The burden of the first preachers, fueled by the incredible claim that he had risen from the dead, was to demonstrate that the life, death and resurrection of Jesus of Nazareth was in fact in perfect continuity with the grand sweep of salvation history and the fulfillment of the Law and the Prophets.

Paul’s speech in the synagogue at Antioch in Pisidia was to show that Jesus was the culmination of the Covenant between God and Israel from the time of the Exodus to the reign of King David, foretold by the prophets and proclaimed by John the Baptist as messiah. Jesus revealed God’s hidden plan to save the world not by power but in humility and contradiction, a suffering servant who conquered sin and defeated death on the cross.

John’s Gospel takes up this same paradox by showing that Jesus humbled himself by washing the feet of his disciples and laying down his life for them even when they betrayed and abandoned him.

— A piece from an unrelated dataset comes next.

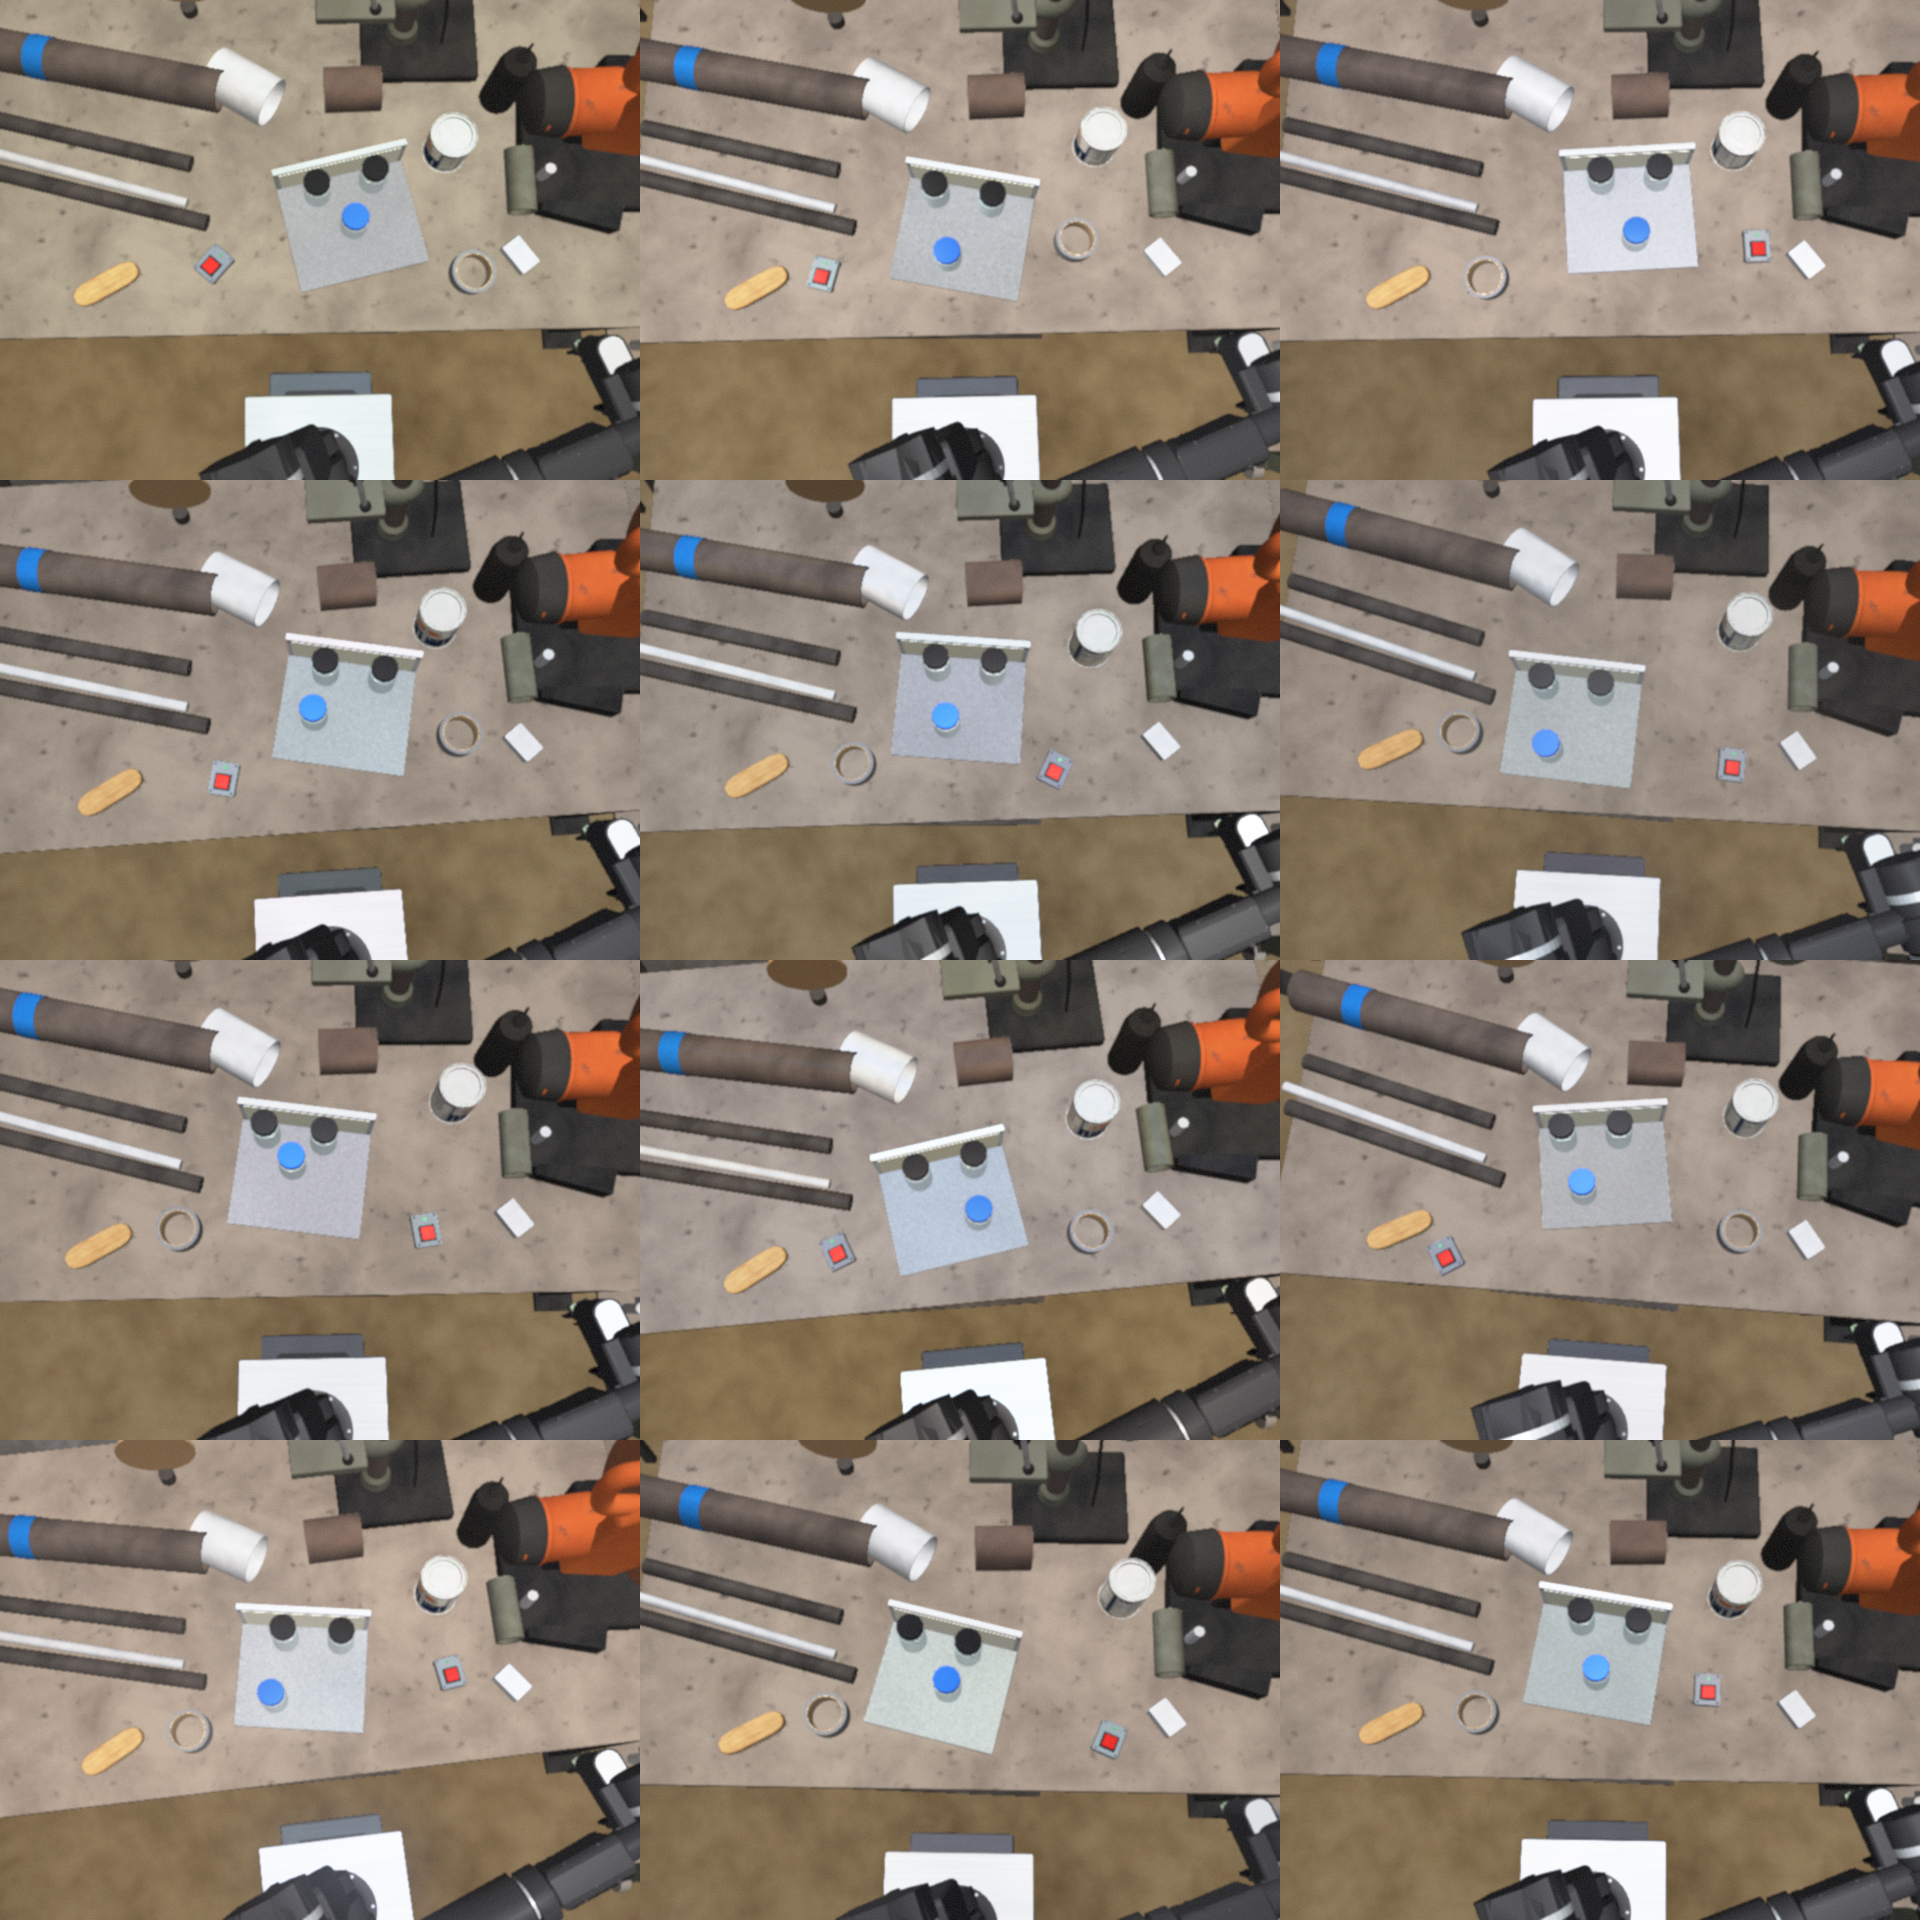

More than a messiah, Jesus is the divine Son, the eternal I AM.

God’s continuity is apparently different than ours. God’s narrative for us gathers up both success and failure, light and darkness, consolation and desolation. Jesus’ own disciples exhibited the full range of human weakness, their limitations and even their sinfulness were deemed essential to their preparation to preach the Gospel of mercy and forgiveness.  Jesus knew them when he chose them, just as he knows us and still invites us to follow him just the way we are.

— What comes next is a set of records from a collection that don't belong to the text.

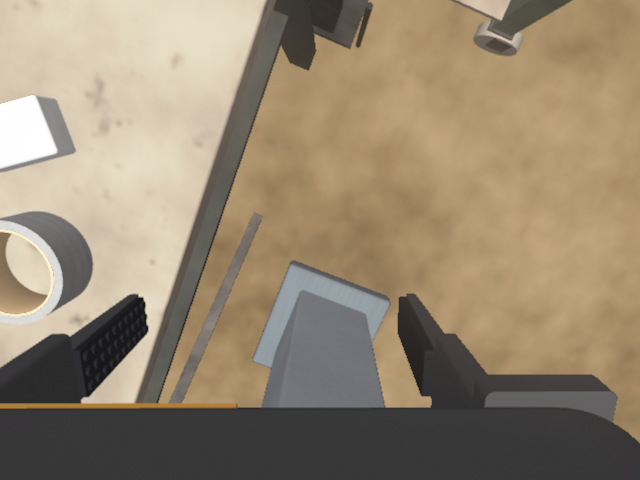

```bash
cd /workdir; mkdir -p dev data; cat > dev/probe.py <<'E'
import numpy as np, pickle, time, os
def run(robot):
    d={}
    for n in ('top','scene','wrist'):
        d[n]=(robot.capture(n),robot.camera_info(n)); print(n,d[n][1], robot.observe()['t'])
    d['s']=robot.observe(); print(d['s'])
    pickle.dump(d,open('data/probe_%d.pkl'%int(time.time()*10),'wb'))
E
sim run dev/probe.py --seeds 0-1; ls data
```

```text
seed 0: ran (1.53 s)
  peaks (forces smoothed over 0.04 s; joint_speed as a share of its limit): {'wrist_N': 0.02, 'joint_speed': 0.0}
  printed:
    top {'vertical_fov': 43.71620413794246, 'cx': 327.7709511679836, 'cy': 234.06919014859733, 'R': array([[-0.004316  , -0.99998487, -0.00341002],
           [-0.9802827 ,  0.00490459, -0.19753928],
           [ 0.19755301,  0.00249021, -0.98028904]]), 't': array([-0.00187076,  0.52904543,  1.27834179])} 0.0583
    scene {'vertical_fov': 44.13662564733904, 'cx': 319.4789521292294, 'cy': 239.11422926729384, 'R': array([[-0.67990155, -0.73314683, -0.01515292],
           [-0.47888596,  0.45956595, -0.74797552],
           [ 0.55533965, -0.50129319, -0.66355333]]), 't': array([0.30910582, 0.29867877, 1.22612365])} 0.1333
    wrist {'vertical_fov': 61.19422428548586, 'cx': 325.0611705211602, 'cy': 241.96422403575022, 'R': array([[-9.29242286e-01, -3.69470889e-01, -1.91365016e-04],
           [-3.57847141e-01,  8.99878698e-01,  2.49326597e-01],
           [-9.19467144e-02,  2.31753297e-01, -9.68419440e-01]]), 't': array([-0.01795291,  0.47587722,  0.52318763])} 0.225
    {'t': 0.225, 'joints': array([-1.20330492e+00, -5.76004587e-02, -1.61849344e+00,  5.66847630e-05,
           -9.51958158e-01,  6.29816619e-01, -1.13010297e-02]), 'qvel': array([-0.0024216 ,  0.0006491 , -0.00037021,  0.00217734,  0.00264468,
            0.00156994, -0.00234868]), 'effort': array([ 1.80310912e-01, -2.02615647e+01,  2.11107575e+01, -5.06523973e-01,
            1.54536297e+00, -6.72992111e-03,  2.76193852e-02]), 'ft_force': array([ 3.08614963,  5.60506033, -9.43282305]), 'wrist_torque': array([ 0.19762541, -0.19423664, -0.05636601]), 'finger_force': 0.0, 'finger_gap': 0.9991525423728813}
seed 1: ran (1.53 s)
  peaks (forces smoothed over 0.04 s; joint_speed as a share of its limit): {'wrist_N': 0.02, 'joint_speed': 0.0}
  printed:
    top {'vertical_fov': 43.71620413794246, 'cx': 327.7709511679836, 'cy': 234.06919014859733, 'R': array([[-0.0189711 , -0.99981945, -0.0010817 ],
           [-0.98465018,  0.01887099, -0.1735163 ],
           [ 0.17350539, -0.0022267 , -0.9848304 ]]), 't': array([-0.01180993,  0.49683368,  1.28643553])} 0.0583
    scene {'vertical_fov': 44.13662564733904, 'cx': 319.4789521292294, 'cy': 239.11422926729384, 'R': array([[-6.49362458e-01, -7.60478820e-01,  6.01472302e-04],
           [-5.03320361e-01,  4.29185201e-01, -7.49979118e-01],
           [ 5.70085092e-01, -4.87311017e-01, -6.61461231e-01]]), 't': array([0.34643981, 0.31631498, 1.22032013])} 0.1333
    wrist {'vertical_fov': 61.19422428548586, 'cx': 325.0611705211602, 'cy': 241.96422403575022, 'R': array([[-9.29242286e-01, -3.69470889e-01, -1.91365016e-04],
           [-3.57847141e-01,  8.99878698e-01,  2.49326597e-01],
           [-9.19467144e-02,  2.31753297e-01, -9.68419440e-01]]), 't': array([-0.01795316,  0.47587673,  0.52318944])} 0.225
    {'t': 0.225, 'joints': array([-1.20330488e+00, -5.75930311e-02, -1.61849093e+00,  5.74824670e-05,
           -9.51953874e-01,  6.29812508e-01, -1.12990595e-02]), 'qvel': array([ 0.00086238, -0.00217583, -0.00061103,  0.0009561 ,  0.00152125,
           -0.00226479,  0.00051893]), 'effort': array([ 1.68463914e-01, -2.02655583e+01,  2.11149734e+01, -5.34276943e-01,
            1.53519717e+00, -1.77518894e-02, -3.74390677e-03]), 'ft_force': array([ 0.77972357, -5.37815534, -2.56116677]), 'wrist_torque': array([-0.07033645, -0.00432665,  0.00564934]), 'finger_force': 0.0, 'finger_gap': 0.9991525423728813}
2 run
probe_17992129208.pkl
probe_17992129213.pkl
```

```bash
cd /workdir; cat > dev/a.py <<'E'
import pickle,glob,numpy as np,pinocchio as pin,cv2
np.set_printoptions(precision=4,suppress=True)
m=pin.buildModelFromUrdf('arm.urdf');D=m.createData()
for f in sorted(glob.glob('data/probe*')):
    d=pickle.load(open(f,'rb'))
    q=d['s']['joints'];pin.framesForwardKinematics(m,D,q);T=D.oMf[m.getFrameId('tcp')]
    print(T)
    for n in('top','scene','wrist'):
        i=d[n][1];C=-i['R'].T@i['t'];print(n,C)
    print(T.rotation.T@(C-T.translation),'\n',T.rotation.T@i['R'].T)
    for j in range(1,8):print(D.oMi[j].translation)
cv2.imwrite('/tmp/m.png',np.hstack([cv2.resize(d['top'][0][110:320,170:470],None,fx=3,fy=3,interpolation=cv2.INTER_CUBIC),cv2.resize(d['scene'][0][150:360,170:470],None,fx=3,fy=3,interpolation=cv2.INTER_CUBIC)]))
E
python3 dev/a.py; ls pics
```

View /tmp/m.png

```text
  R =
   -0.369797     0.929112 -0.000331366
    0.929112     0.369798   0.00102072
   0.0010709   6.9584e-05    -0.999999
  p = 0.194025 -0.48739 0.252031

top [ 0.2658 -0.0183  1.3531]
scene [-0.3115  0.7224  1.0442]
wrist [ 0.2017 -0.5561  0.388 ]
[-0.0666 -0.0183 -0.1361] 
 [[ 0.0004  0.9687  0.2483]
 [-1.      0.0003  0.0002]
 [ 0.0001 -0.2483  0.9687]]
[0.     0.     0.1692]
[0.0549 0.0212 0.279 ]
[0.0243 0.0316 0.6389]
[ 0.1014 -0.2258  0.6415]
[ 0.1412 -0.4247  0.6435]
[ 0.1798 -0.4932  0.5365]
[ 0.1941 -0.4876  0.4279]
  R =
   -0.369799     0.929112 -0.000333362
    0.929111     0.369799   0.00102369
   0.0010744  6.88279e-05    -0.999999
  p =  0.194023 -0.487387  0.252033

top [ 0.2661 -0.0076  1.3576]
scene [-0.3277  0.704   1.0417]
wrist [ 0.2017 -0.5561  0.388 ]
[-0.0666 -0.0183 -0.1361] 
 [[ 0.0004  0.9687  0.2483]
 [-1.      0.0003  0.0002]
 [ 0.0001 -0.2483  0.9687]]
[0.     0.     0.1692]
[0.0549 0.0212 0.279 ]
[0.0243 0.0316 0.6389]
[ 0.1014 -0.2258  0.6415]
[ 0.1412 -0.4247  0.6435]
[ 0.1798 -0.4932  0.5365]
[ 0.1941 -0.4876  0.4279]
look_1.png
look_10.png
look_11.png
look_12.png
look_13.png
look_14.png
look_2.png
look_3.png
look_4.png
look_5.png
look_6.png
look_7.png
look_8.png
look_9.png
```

When the church pursues the canonization of Dorothy Day, investigators will find in her life the full paradox Jesus lived and embraced in his disciples. Day often said that success was not the goal but only being faithful. She brought the wounds of her own early life to her conversion, then welcomed the broken refuse of society into the Worker houses, a chaos of damaged humanity as the crucible for her own spiritual journey to God’s mercy.  How different this is than any program of self-improvement or accumulated virtue we imagine in the saints. How much easier it is to climb a mountain than to be caught up in the fire of God’s terrifying love. Jesus knows those whom he chooses, and the Good News is that his preferential love seems to favor sinners like us.